In general, when we talk about innovation in a company (whatever its nature), it is usually driven by supply. It is built from the conception of the business and from the knowledge of the market, and resources are oriented to develop improvements that can be continuous if they are based on what already exists, or discontinuous (disruptive) if they involve a radical change with respect to what is already known.

The latter have the advantage of breaking the imposed rules and providing the Austria Phone Number List organization with a new scenario where the offer finds little or no competition, which is an important advantage to position itself differentially with respect to the former. But what is not usually broken are the prevailing paradigms, the same needs are covered but in a different way.

In order to break paradigms, in addition to imagination and courage, it is essential that innovation be driven from demand, assuming the organization as a whole that this strategy should be the rule, not the exception.

When C. Christensen speaks of disruptive innovation, he refers to the technologies that bring to the market a value proposition different from any other previously available and that respond to needs that had not been raised until then. But those that propose radically different solutions to the same problems or needs are also disruptive.
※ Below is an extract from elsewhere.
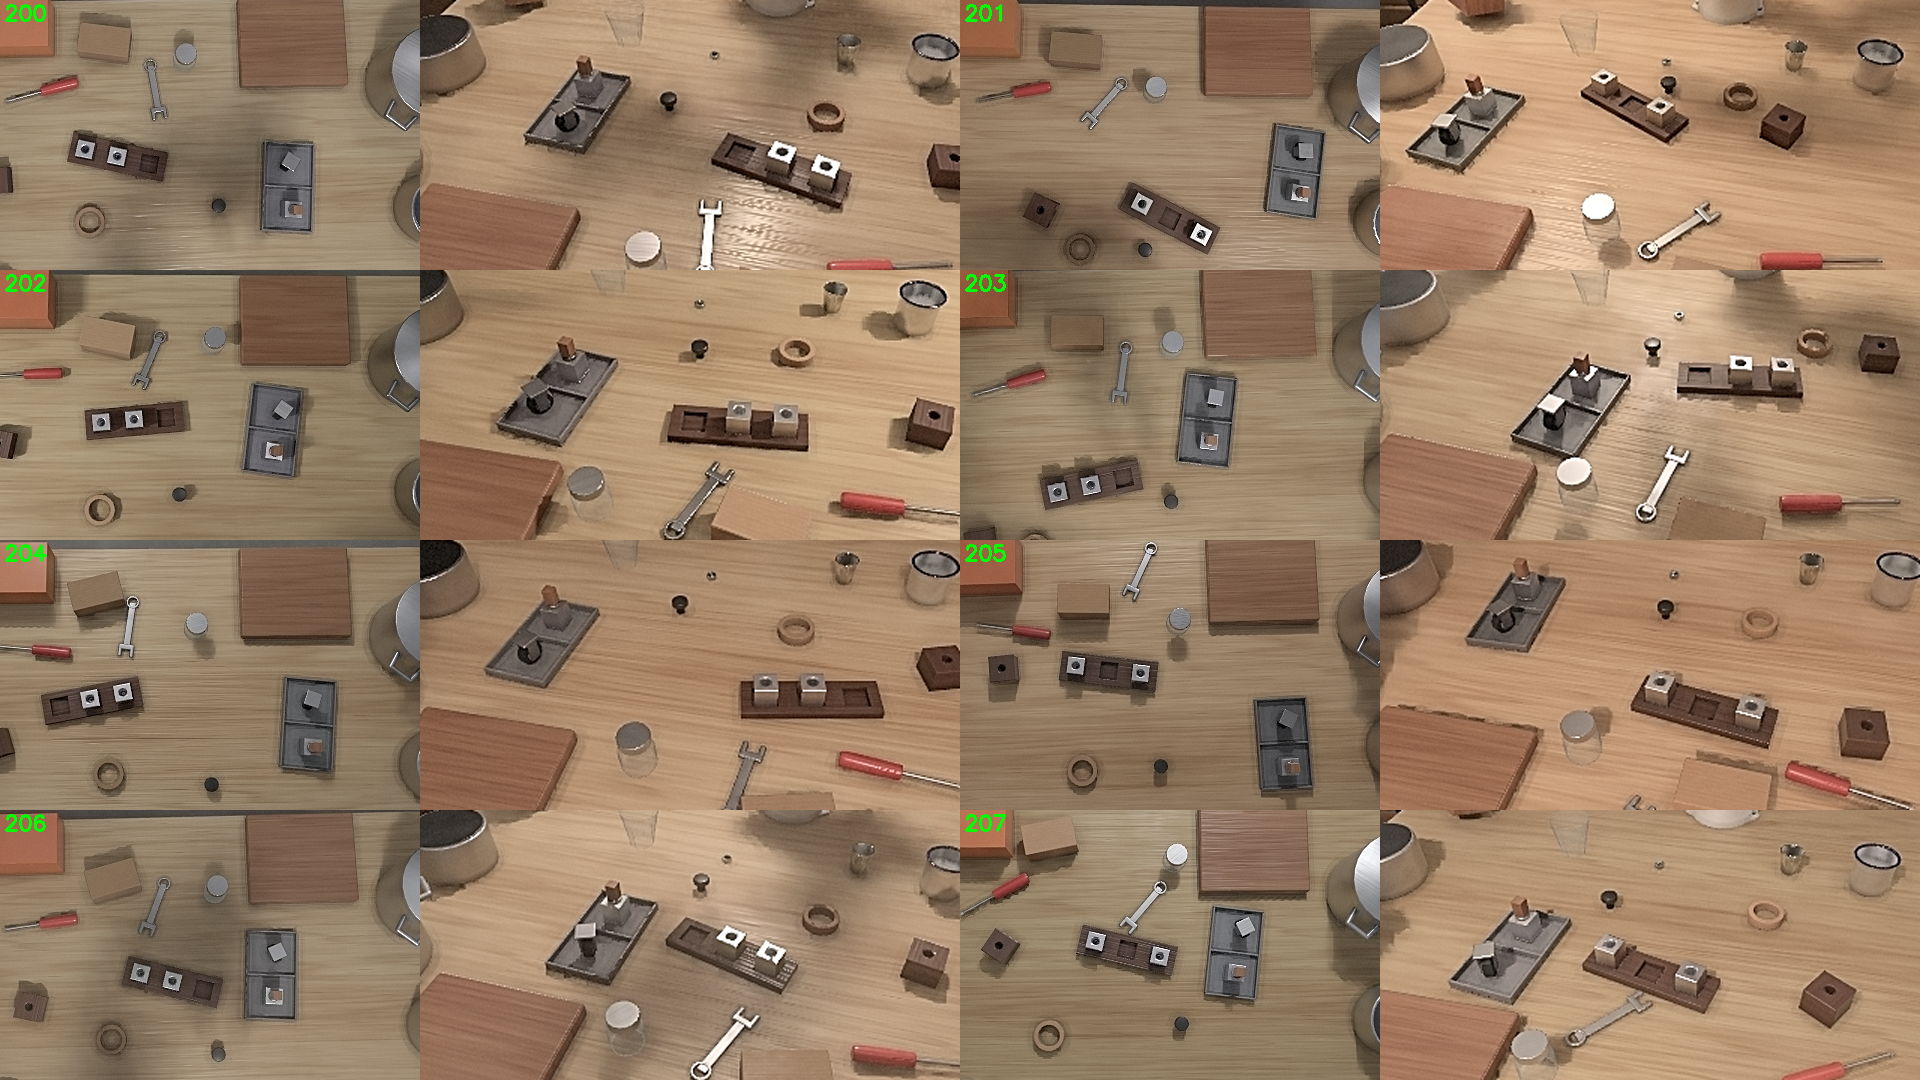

This concept, transferred to marketing, has to transcend into the business model and positioning strategy. It is not enough to reformulate the variables of product, price, communication, distribution, processes, etc., jointly or individually for one or more of them, but it affects the way in which the company deals with the relationship with its customers and how manages your employees.

It is quite common to accept that one of the functions of marketing is to create new needs in consumers and then offer products or services that satisfy them, but the needs belong to a fairly reduced catalog (remember A. Maslow) supported by a series of well-defined physiological and psychological deficiencies in humans. Needs not yet manifested may be discovered, but not created. In this, marketing has to be more forward-looking than creative.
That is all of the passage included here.